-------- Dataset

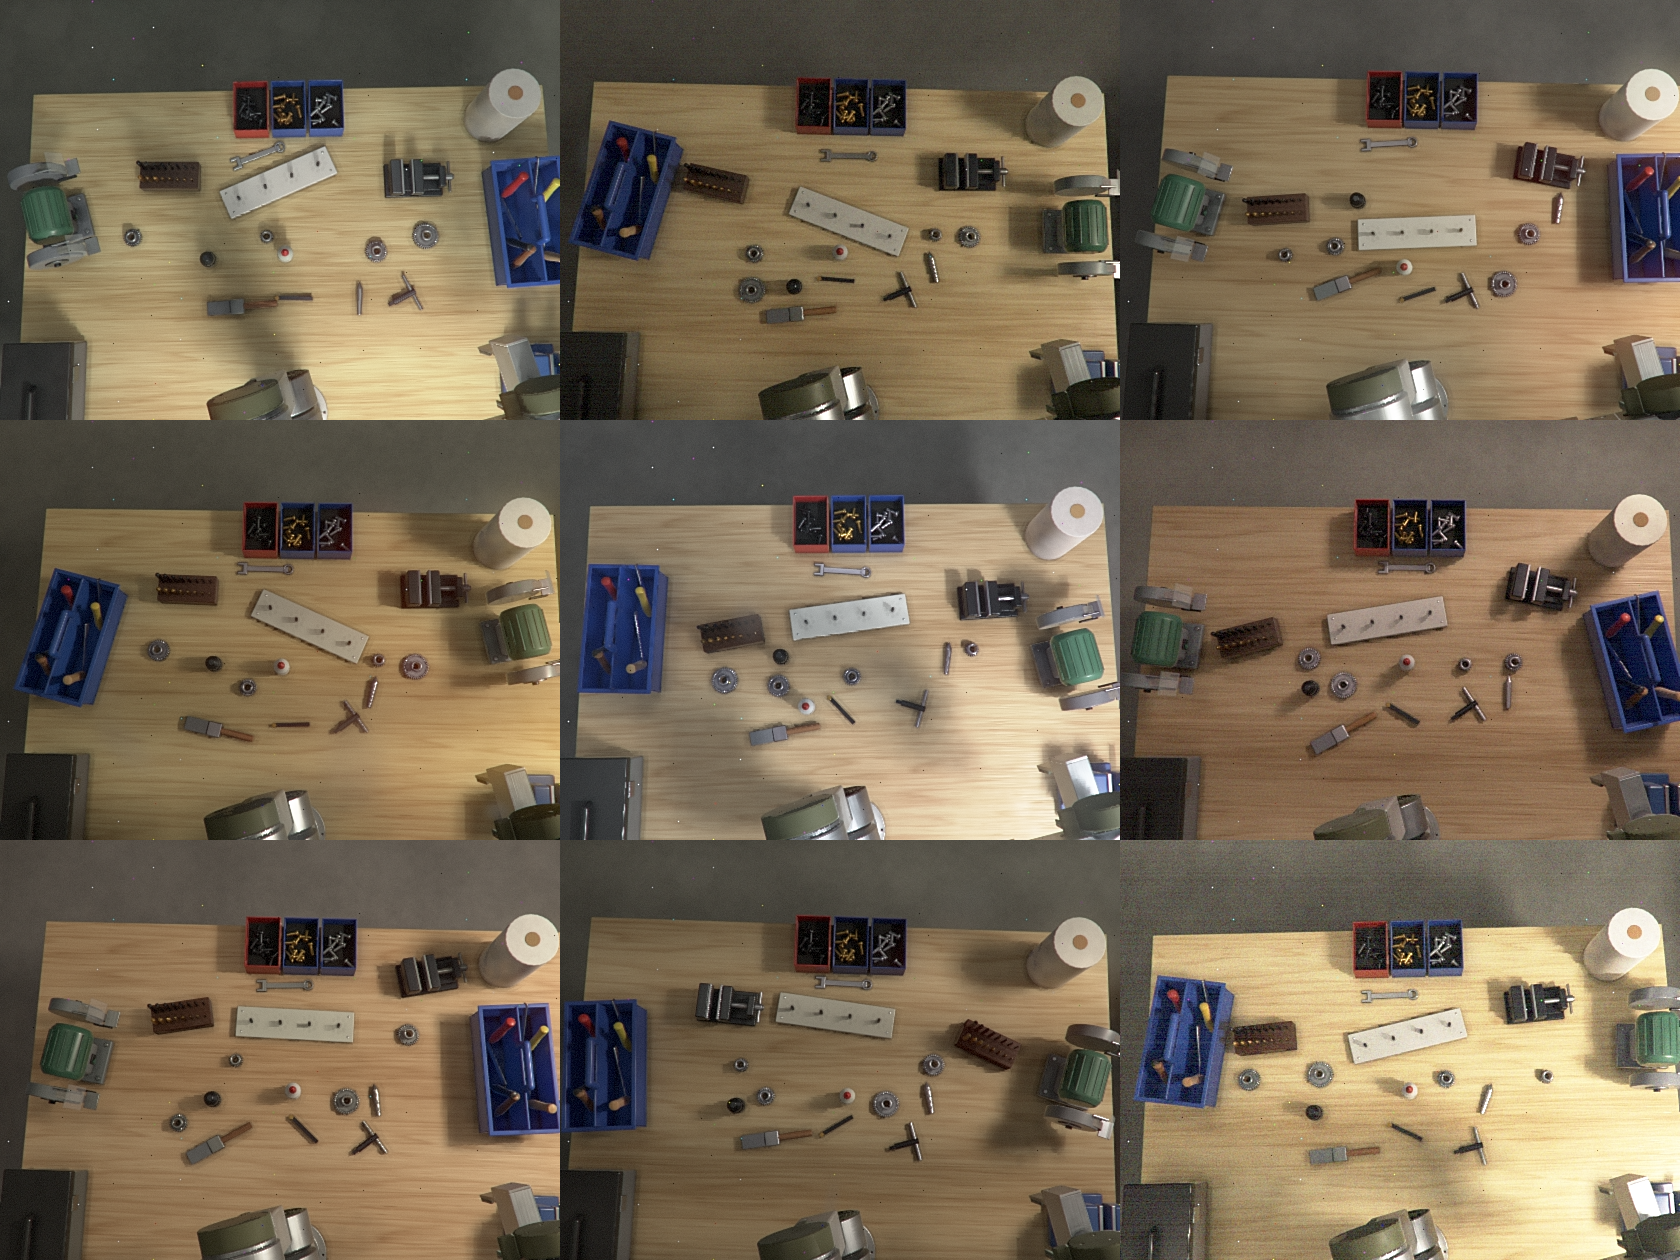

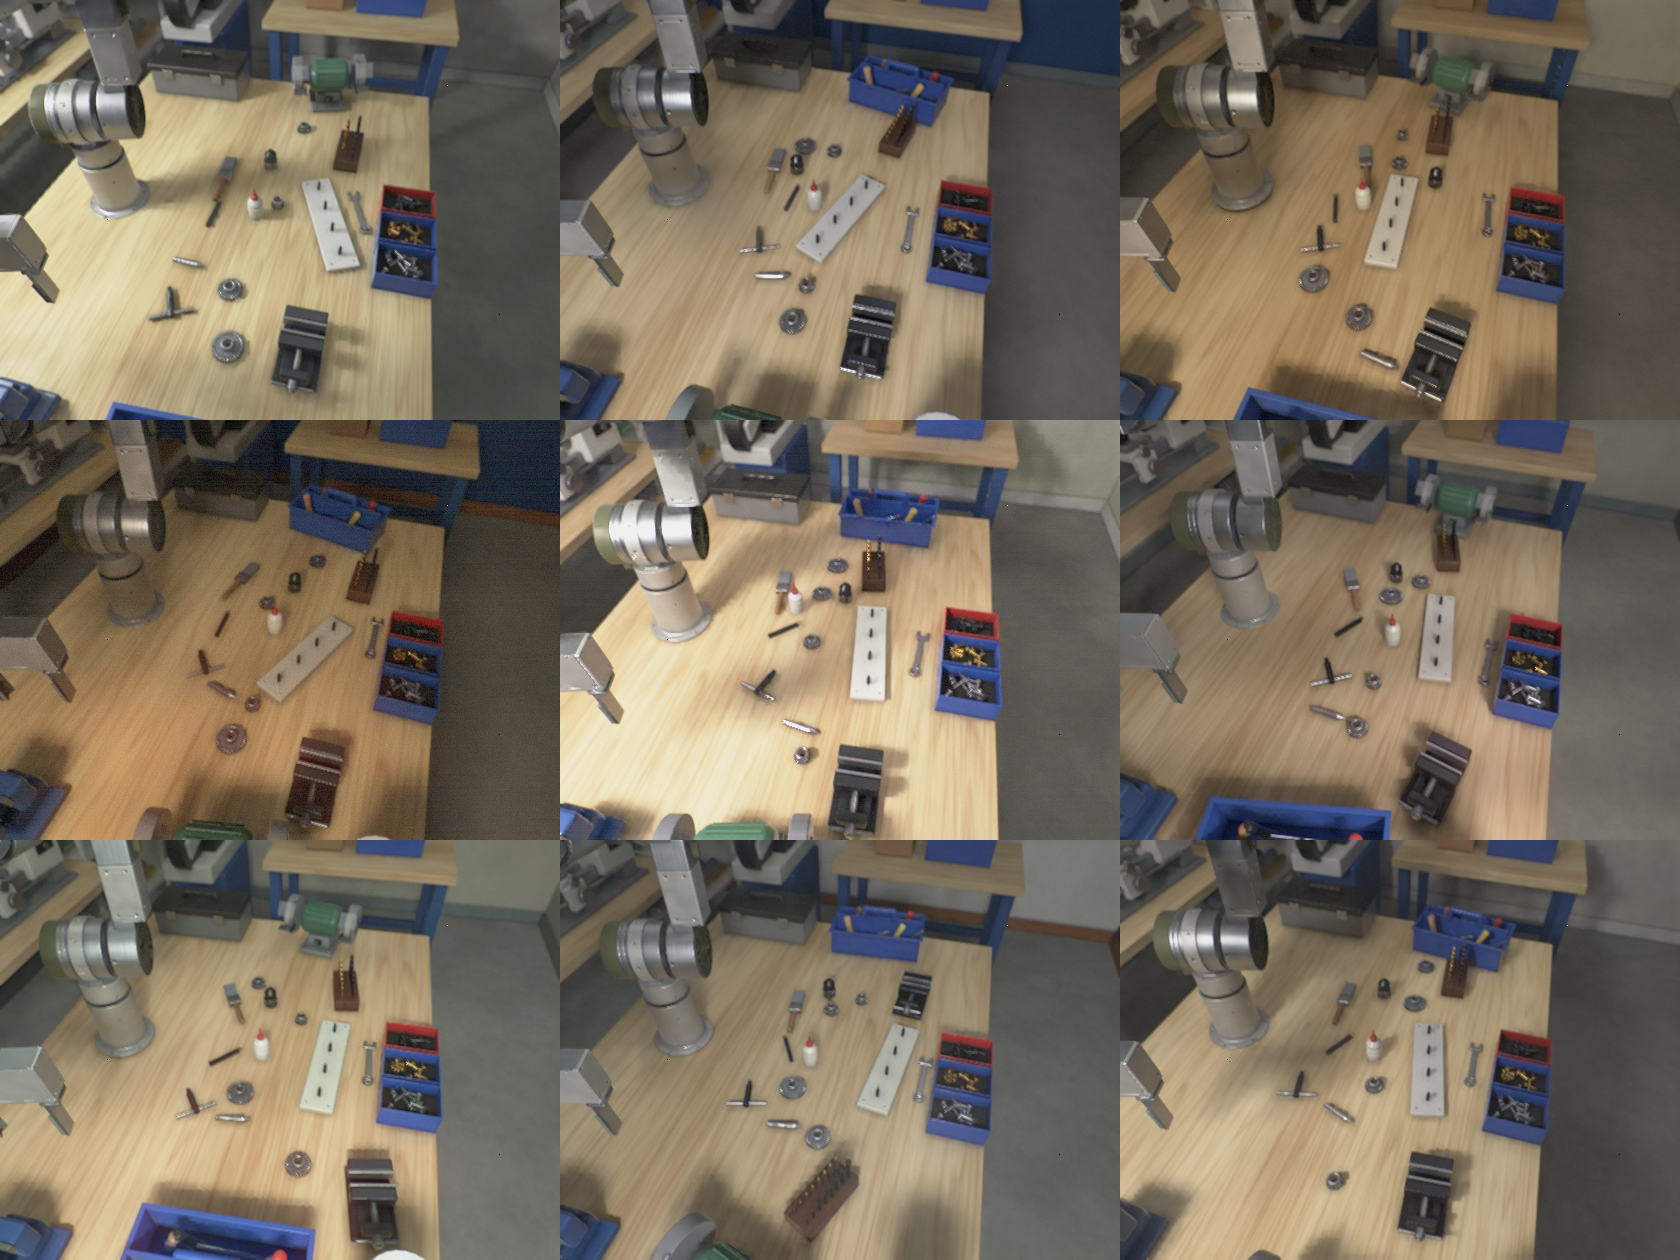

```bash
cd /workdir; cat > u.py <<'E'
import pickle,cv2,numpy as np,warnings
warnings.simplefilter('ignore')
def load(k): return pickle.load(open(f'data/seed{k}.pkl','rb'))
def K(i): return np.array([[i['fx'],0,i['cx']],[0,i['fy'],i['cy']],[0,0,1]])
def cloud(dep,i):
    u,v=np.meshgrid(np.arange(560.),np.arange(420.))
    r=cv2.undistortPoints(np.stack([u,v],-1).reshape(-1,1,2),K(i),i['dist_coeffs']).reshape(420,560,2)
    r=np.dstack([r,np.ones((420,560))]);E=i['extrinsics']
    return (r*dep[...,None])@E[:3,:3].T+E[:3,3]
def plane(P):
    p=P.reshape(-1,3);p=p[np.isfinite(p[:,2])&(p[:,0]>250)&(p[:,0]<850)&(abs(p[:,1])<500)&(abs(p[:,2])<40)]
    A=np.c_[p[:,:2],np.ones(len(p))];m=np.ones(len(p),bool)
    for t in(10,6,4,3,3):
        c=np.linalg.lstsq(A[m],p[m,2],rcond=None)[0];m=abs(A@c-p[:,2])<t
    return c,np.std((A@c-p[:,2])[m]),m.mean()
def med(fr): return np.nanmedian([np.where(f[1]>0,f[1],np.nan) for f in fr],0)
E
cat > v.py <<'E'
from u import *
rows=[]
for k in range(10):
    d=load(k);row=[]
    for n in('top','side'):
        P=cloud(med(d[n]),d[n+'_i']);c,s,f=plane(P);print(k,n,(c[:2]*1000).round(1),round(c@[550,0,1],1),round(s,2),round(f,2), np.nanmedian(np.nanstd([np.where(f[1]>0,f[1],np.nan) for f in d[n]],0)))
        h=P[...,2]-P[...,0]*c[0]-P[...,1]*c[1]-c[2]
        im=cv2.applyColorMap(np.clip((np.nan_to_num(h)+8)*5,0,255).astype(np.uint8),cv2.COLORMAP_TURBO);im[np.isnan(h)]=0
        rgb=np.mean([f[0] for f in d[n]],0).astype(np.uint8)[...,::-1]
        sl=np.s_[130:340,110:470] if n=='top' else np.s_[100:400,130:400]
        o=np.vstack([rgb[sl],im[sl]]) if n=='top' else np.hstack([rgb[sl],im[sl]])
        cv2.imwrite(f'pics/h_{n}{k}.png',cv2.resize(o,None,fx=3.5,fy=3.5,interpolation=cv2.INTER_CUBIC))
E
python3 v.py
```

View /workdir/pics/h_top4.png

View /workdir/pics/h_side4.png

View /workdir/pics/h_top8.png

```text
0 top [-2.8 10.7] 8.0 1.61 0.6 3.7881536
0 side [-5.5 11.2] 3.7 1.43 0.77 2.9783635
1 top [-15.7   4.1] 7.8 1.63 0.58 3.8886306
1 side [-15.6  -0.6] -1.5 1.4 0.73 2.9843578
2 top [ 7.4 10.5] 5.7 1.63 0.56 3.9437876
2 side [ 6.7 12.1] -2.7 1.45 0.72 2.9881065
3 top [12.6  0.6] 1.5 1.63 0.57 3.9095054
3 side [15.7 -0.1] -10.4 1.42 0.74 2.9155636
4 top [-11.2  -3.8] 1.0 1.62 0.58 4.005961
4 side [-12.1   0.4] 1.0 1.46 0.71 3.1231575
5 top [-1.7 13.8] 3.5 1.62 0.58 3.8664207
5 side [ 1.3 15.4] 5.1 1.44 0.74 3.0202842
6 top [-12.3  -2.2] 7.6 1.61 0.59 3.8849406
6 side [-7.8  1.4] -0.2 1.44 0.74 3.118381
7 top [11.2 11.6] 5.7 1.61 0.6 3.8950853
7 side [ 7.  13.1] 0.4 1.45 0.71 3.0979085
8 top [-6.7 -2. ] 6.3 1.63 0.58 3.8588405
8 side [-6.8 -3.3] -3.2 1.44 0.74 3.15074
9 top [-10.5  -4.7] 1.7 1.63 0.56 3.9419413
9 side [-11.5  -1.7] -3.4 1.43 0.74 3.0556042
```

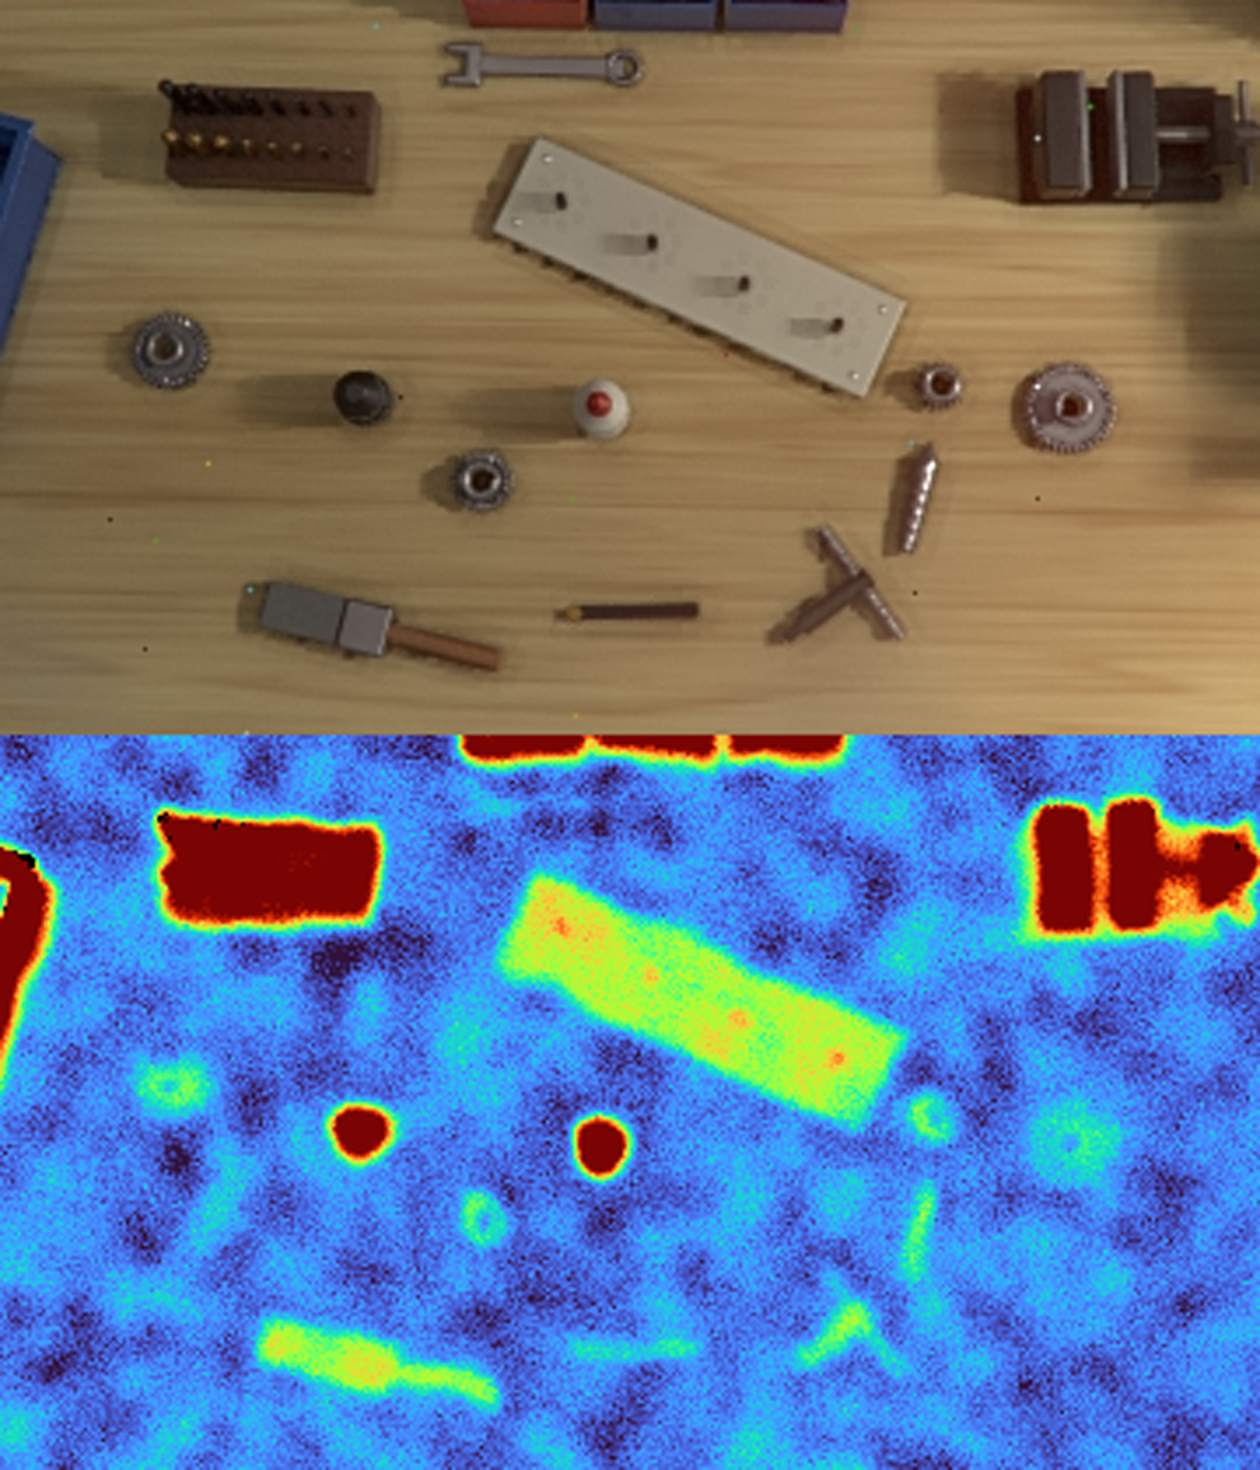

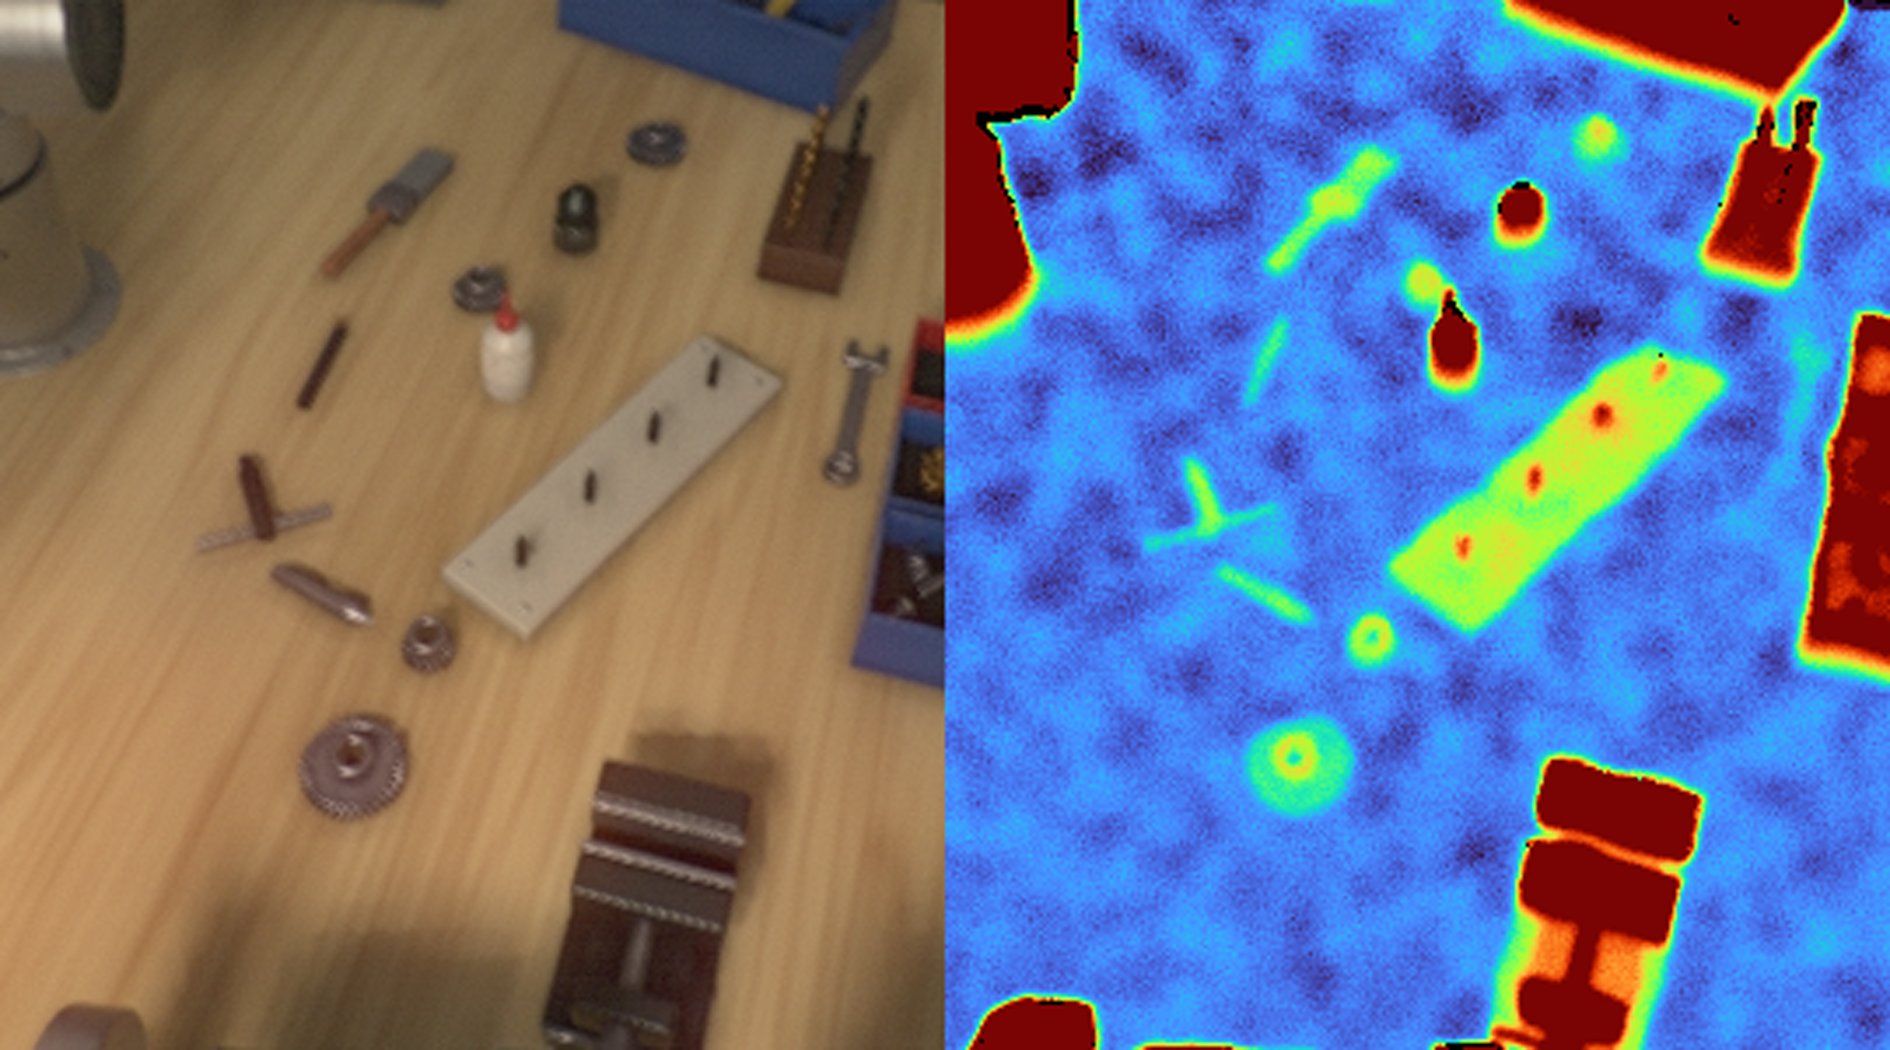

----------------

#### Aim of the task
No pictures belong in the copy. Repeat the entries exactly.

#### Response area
```bash
cd /workdir; cat > u.py <<'E'
import pickle,cv2,numpy as np,warnings
warnings.simplefilter('ignore')
def load(k): return pickle.load(open(f'data/seed{k}.pkl','rb'))
def K(i): return np.array([[i['fx'],0,i['cx']],[0,i['fy'],i['cy']],[0,0,1]])
def cloud(dep,i):
    u,v=np.meshgrid(np.arange(560.),np.arange(420.))
    r=cv2.undistortPoints(np.stack([u,v],-1).reshape(-1,1,2),K(i),i['dist_coeffs']).reshape(420,560,2)
    r=np.dstack([r,np.ones((420,560))]);E=i['extrinsics']
    return (r*dep[...,None])@E[:3,:3].T+E[:3,3]
def plane(P):
    p=P.reshape(-1,3);p=p[np.isfinite(p[:,2])&(p[:,0]>250)&(p[:,0]<850)&(abs(p[:,1])<500)&(abs(p[:,2])<40)]
    A=np.c_[p[:,:2],np.ones(len(p))];m=np.ones(len(p),bool)
    for t in(10,6,4,3,3):
        c=np.linalg.lstsq(A[m],p[m,2],rcond=None)[0];m=abs(A@c-p[:,2])<t
    return c,np.std((A@c-p[:,2])[m]),m.mean()
def med(fr): return np.nanmedian([np.where(f[1]>0,f[1],np.nan) for f in fr],0)
E
cat > v.py <<'E'
from u import *
rows=[]
for k in range(10):
    d=load(k);row=[]
    for n in('top','side'):
        P=cloud(med(d[n]),d[n+'_i']);c,s,f=plane(P);print(k,n,(c[:2]*1000).round(1),round(c@[550,0,1],1),round(s,2),round(f,2), np.nanmedian(np.nanstd([np.where(f[1]>0,f[1],np.nan) for f in d[n]],0)))
        h=P[...,2]-P[...,0]*c[0]-P[...,1]*c[1]-c[2]
        im=cv2.applyColorMap(np.clip((np.nan_to_num(h)+8)*5,0,255).astype(np.uint8),cv2.COLORMAP_TURBO);im[np.isnan(h)]=0
        rgb=np.mean([f[0] for f in d[n]],0).astype(np.uint8)[...,::-1]
        sl=np.s_[130:340,110:470] if n=='top' else np.s_[100:400,130:400]
        o=np.vstack([rgb[sl],im[sl]]) if n=='top' else np.hstack([rgb[sl],im[sl]])
        cv2.imwrite(f'pics/h_{n}{k}.png',cv2.resize(o,None,fx=3.5,fy=3.5,interpolation=cv2.INTER_CUBIC))
E
python3 v.py
```

View /workdir/pics/h_top4.png

View /workdir/pics/h_side4.png

View /workdir/pics/h_top8.png

```text
0 top [-2.8 10.7] 8.0 1.61 0.6 3.7881536
0 side [-5.5 11.2] 3.7 1.43 0.77 2.9783635
1 top [-15.7   4.1] 7.8 1.63 0.58 3.8886306
1 side [-15.6  -0.6] -1.5 1.4 0.73 2.9843578
2 top [ 7.4 10.5] 5.7 1.63 0.56 3.9437876
2 side [ 6.7 12.1] -2.7 1.45 0.72 2.9881065
3 top [12.6  0.6] 1.5 1.63 0.57 3.9095054
3 side [15.7 -0.1] -10.4 1.42 0.74 2.9155636
4 top [-11.2  -3.8] 1.0 1.62 0.58 4.005961
4 side [-12.1   0.4] 1.0 1.46 0.71 3.1231575
5 top [-1.7 13.8] 3.5 1.62 0.58 3.8664207
5 side [ 1.3 15.4] 5.1 1.44 0.74 3.0202842
6 top [-12.3  -2.2] 7.6 1.61 0.59 3.8849406
6 side [-7.8  1.4] -0.2 1.44 0.74 3.118381
7 top [11.2 11.6] 5.7 1.61 0.6 3.8950853
7 side [ 7.  13.1] 0.4 1.45 0.71 3.0979085
8 top [-6.7 -2. ] 6.3 1.63 0.58 3.8588405
8 side [-6.8 -3.3] -3.2 1.44 0.74 3.15074
9 top [-10.5  -4.7] 1.7 1.63 0.56 3.9419413
9 side [-11.5  -1.7] -3.4 1.43 0.74 3.0556042
```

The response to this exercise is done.